Appellate courts often test arguments before them by posing various hypothetical situations to counsel. We did so in this case, asking the attorney for Hurst how far his contention would go. We alluded to an office building in which a tenant of a suite of offices did substantial remodeling. We then asked whether this would give rise to a mechanics’ lien. Counsel’s answer was consistent with his argument to this Court, that if the remodeling which was done amounted to more than 25% of the value of the leasehold interest, then a lien would lie.

Thus, the essence of counsel’s contention is based not upon the improvement of a building to the extent of 25% of its value, but upon a contention that improvement to the extent of more than 25% of the value of a leasehold interest comes within the statute. Under the statute, for there to be a valid mechanics’ lien claim, a building must be erected or it must be "repaired, rebuilt, or improved to the extent of 25 percent of its value . ...” In either situation a lien may be entered against the interest of the tenant. It will be recalled that Hurst claimed to have "improved Respondents’ Property,” that is, their leasehold interest, in an amount "greater than 25 percent of its value.” He desires that we read additional language into the statute, so that a leasehold interest would be a "building.” The canons of statutory construction prohibit this. The deficiency in Hurst’s argument is seen when we point out that improvements in the amount of X dollars *587might constitute more than 25% of the value of a leasehold interest for one year, but fall far short of being 25% of the value of a leasehold interest for fifteen years. This would produce an absurd result, which is to be avoided. See Hoffman v. Key Fed. Sav. & Loan, 286 Md. 28, 43, 416 A.2d 1265 (1979), and Francois v. Alberti Van & Stg. Co., 285 Md. 663, 670, 404 A.2d 1058 (1979).

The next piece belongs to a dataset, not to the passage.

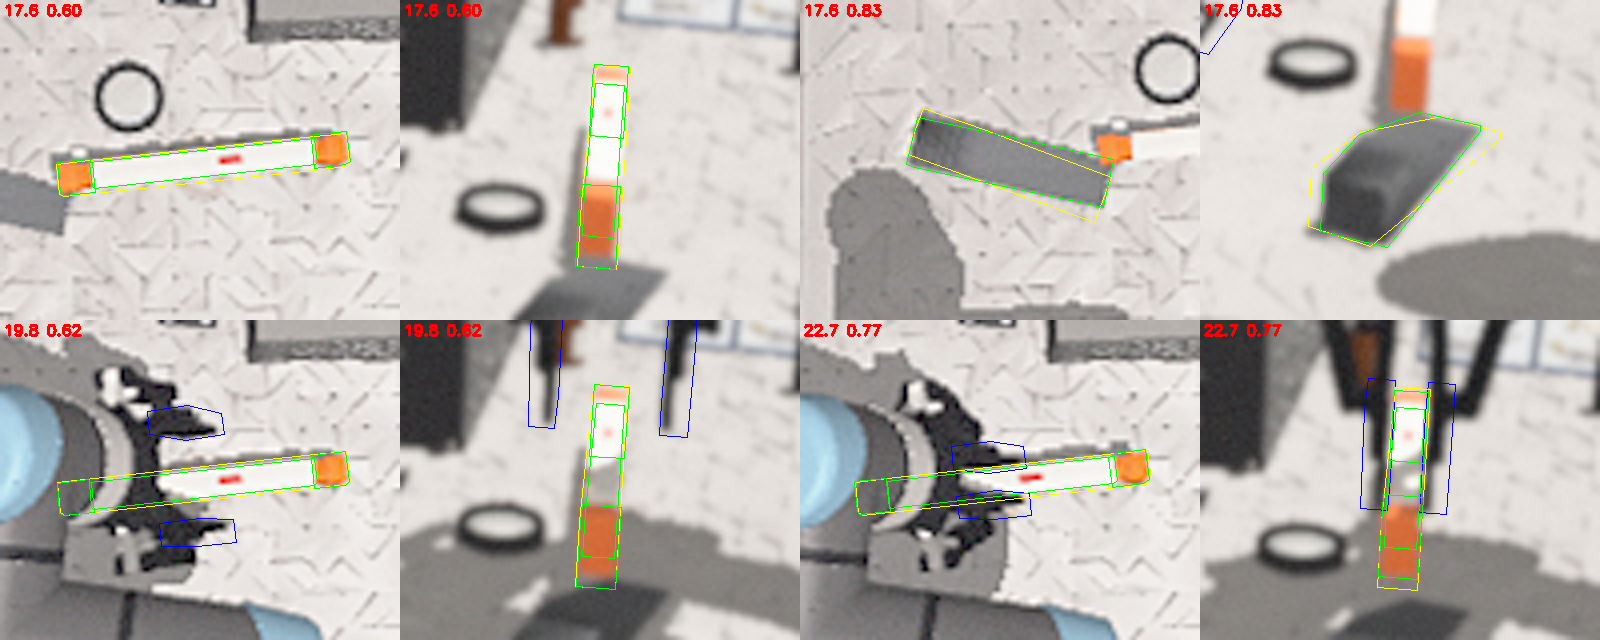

Appellant’s basic contention then is not that the basement area here improved for a restaurant and "disco” constitutes a building. Nonetheless, we believe that the common, ordinary signification of the word "building” is the structure as a whole and that under our statute, for there to be a lien for improvements, the whole shopping mall structure must have been improved to the extent of 25% of its value.

We do not mean to imply, however, that under no circumstance could there be a mechanics’ lien on less than the whole of a shopping mall. If there were a clear-cut set of facts establishing that a landlord and a tenant regarded specific space in such a mall as a building, then improvement of that space to the extent of 25% of its value would be sufficient for a mechanics’ lien. For instance, if a leased area were to extend from foundation to roof with the attendant walls, a mechanics’ lien might lie, just as would be the case if one owner constructed a number of row or town houses and the tenant of one such dwelling improved it to the extent of 25% of its value. A lien might also lie if a condominium regime were established under which this particular basement area became a separate entity.

Accordingly, the trial court and the Court of Special Appeals were correct in their determinations. We have said, however, that amendments should be freely allowed in order to promote justice so that cases will be tried on their merits rather than upon the niceties of pleading. See, e.g., Crowe v. Houseworth, 272 Md. 481, 485, 325 A.2d 592 (1974); Hall v. Barlow Corporation, 255 Md. 28, 39-40, 255 A.2d 873 (1969); and cases cited in each. We are of the view that Hurst should be given an opportunity to plead and prove, if he can, that the leased area is a "building” within the meaning of the *588statute. Thus, we shall remand the case to afford him that opportunity.

Judgment of the Court of Special Appeals vacated and case remanded to that Court for passage of an order vacating the judgment of the Circuit Court for Montgomery County and remanding the case to that Court for further proceedings consistent with this opinion; costs to abide the final result.